A nivel empresarial, el despliegue dentro de Vertex AI y el perímetro de Google Cloud implica que las organizaciones pueden aprovechar el modelo con sus propios datos sin que estos se utilicen para entrenar modelos públicos, uno de los puntos sensibles para compañías europeas sometidas a regulaciones como el RGPD o la inminente Ley de IA de la UE.
Precios, planes y límites de uso
En el apartado económico, la estrategia de Google es clara: más razonamiento por el mismo precio que Gemini 3 Pro. Para uso vía API, la compañía mantiene la estructura de tarifas del modelo anterior, de forma que la mejora de rendimiento se traduce en un coste relativo menor por tarea compleja resuelta.
En números, se sitúa en torno a 2 dólares por millón de tokens de entrada y 12 dólares por millón de tokens de salida para contextos de hasta 200.000 tokens, subiendo a 4 y 18 dólares respectivamente para contextos superiores. A esto se suma la opción de context caching, con precios que oscilan entre 0,20 y 0,40 dólares por millón de tokens cacheados y una tarifa horaria por almacenamiento, pensada para escenarios donde se reutiliza un mismo bloque de información muchas veces.
Además, Google ofrece un cupo de consultas de búsqueda con grounding gratuito hasta cierto número de prompts al mes (en torno a 5.000), y a partir de ahí cobra por cada mil consultas adicionales. En la práctica, para muchas pymes y startups europeas esto significa poder probar el modelo en serio antes de escalar sin necesidad de una inversión inicial elevada.
En el extremo opuesto, quienes se limiten al uso desde la app de Gemini disponen de una experiencia más acotada, suficiente para tareas personales o de productividad del día a día, pero con topes que se notan cuando se intenta automatizar trabajo intensivo o manejar grandes volúmenes de datos.
Empresas, desarrolladores y casos de uso profesionales
Los primeros comentarios de socios tecnológicos que han podido probar Gemini 3.1 Pro en preview apuntan a mejoras tangibles en fiabilidad y eficiencia. Desde compañías de software a proveedores de hosting, varios responsables técnicos coinciden en que el modelo necesita menos tokens de salida para llegar a una solución útil y comete menos errores en cadenas de pasos largos.
Este comportamiento está directamente ligado a lo que Google vende como mejora del “núcleo de inteligencia”. Al reducir la probabilidad de que el modelo se desvíe o pierda el hilo, se minimizan las llamadas repetidas a la API y, con ello, los costes asociados.

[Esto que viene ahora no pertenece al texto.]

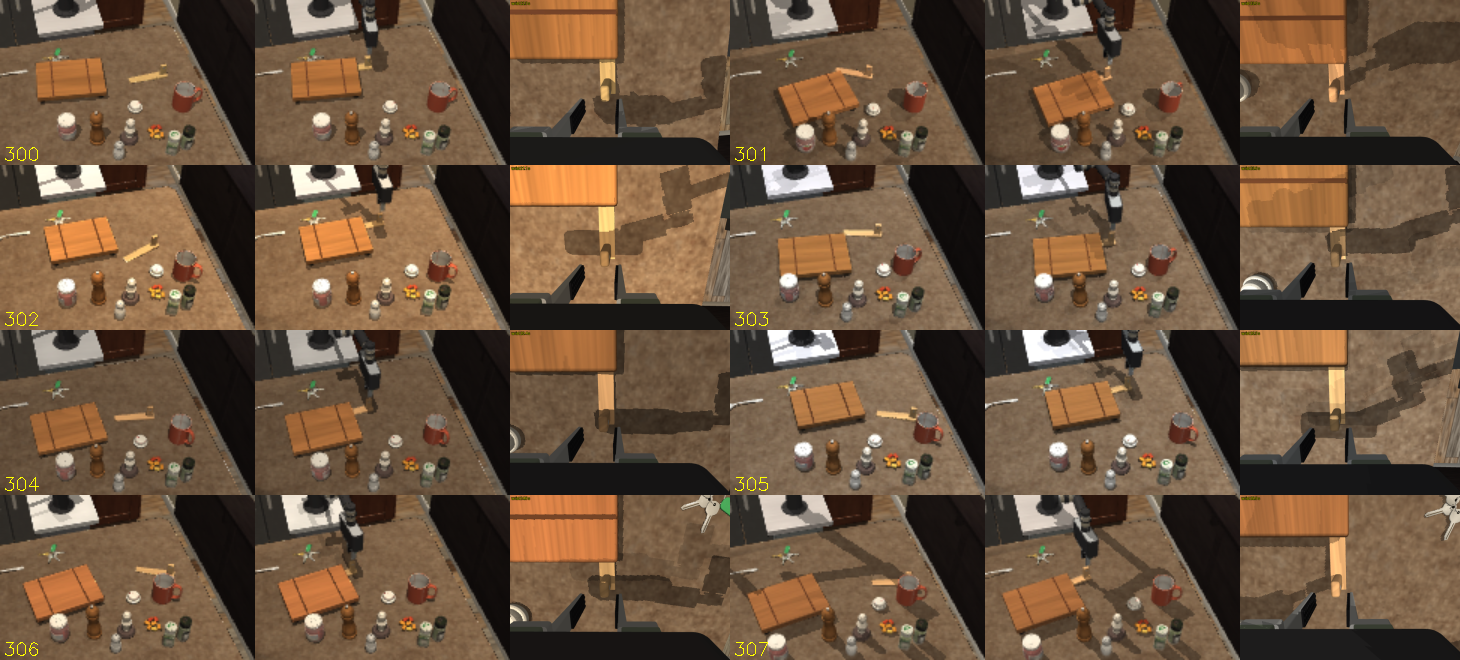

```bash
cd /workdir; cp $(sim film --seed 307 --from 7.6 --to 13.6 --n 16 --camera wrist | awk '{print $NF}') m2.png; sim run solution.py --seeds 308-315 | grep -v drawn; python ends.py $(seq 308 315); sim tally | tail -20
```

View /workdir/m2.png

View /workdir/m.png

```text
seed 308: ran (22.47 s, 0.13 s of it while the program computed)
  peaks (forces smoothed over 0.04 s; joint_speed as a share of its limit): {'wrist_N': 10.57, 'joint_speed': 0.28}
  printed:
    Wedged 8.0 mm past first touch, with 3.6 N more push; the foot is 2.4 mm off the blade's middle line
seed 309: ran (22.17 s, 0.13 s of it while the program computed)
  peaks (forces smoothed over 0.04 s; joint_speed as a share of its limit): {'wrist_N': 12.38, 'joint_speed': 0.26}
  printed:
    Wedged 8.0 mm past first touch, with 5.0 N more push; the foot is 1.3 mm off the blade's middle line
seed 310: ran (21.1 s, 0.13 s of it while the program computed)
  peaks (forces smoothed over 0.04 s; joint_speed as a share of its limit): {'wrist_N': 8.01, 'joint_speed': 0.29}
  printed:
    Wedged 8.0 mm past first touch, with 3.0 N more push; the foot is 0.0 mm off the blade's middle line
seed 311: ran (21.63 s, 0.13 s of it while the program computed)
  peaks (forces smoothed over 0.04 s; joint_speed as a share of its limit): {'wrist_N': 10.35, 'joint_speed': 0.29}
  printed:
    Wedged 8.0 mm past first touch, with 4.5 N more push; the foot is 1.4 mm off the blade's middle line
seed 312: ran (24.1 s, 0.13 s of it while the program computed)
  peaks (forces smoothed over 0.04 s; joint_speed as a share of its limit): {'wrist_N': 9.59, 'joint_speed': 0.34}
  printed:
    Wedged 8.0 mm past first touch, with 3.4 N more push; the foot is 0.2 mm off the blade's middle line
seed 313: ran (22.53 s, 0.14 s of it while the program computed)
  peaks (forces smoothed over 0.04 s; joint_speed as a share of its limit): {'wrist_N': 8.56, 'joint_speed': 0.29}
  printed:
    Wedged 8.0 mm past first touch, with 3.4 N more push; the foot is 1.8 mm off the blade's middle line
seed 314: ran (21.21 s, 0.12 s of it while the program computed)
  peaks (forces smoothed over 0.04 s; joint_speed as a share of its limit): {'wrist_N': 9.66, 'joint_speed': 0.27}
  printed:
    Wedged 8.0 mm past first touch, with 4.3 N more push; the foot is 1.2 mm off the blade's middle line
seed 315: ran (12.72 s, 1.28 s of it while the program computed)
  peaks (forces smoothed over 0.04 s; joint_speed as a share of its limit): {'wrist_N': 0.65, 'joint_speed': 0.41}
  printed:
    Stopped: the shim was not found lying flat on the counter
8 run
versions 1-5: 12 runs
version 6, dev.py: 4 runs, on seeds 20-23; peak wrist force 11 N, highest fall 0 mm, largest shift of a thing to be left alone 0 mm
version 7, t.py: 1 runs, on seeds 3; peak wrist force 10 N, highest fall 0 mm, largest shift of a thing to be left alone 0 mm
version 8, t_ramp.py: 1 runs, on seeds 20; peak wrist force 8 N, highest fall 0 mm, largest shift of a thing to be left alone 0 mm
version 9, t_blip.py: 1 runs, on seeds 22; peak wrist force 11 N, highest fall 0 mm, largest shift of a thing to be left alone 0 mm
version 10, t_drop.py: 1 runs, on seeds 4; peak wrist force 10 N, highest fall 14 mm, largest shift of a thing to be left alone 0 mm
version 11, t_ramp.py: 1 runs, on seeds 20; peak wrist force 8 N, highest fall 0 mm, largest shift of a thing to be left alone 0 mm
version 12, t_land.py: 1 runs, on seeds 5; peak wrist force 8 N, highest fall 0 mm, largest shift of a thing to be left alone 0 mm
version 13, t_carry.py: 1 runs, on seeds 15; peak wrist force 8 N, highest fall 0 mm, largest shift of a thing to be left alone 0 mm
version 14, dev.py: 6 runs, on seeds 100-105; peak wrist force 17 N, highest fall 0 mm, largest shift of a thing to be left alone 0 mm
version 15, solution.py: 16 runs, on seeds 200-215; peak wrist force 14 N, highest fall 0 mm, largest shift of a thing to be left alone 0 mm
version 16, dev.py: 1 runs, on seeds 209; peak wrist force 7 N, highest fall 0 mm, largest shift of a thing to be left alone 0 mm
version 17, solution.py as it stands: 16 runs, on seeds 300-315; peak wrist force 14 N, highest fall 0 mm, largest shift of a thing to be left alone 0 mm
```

Para un equipo de desarrollo en Europa que quiera montar agentes autónomos o asistentes internos, ese detalle puede marcar la diferencia entre un experimento de laboratorio y una herramienta que compensa mantener en producción.
En términos de producto, las oportunidades más claras se concentran en cuatro frentes: desarrollo de agentes que toman decisiones complejas, automatización de workflows técnicos, creación de productos multimodales y optimización de costes en servicios basados en IA. Es justo en esos ámbitos donde el razonamiento de largo plazo y la capacidad de manejar contexto extenso se vuelven cruciales.

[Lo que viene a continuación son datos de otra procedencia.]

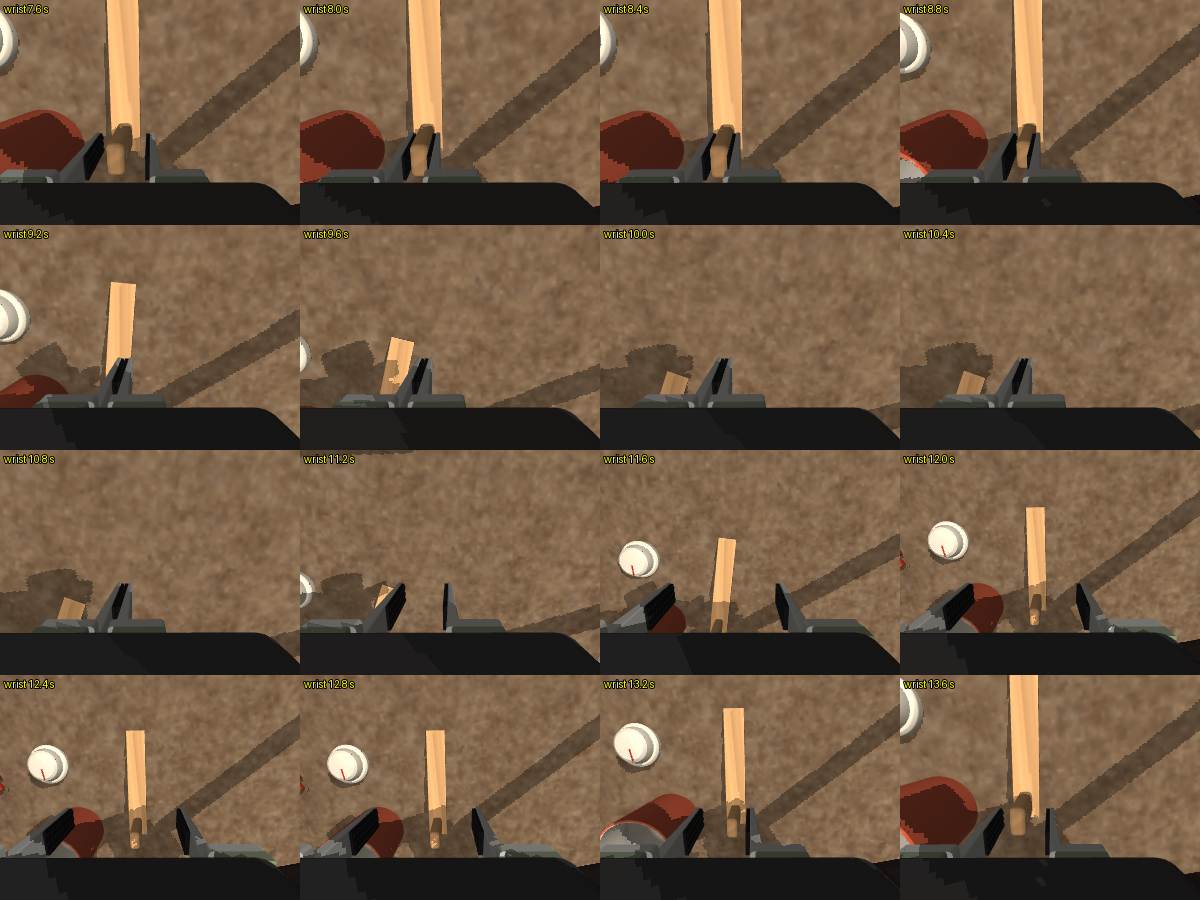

También hay espacio para la cautela. Aunque los benchmarks son positivos, Google reconoce que Gemini 3.1 Pro sigue en fase de ajuste en lo relativo al uso de herramientas externas y a ciertos contextos altamente especializados. Para quienes trabajan en sectores regulados en Europa, como banca o sanidad, sigue siendo necesario validar caso a caso qué se puede delegar a la IA y qué debe pasar por supervisión humana estricta.
En conjunto, Gemini 3.1 Pro llega como una evolución marcada por el razonamiento y la utilidad práctica, más que por fuegos artificiales de marketing. El modelo refuerza la apuesta de Google por integrar la IA en productos ya conocidos —desde la app de Gemini hasta NotebookLM y Vertex AI— mientras prueba su músculo en escenarios de empresa y desarrollo avanzado, especialmente relevantes para el tejido tecnológico europeo, que busca herramientas potentes pero también predecibles y compatibles con su marco normativo.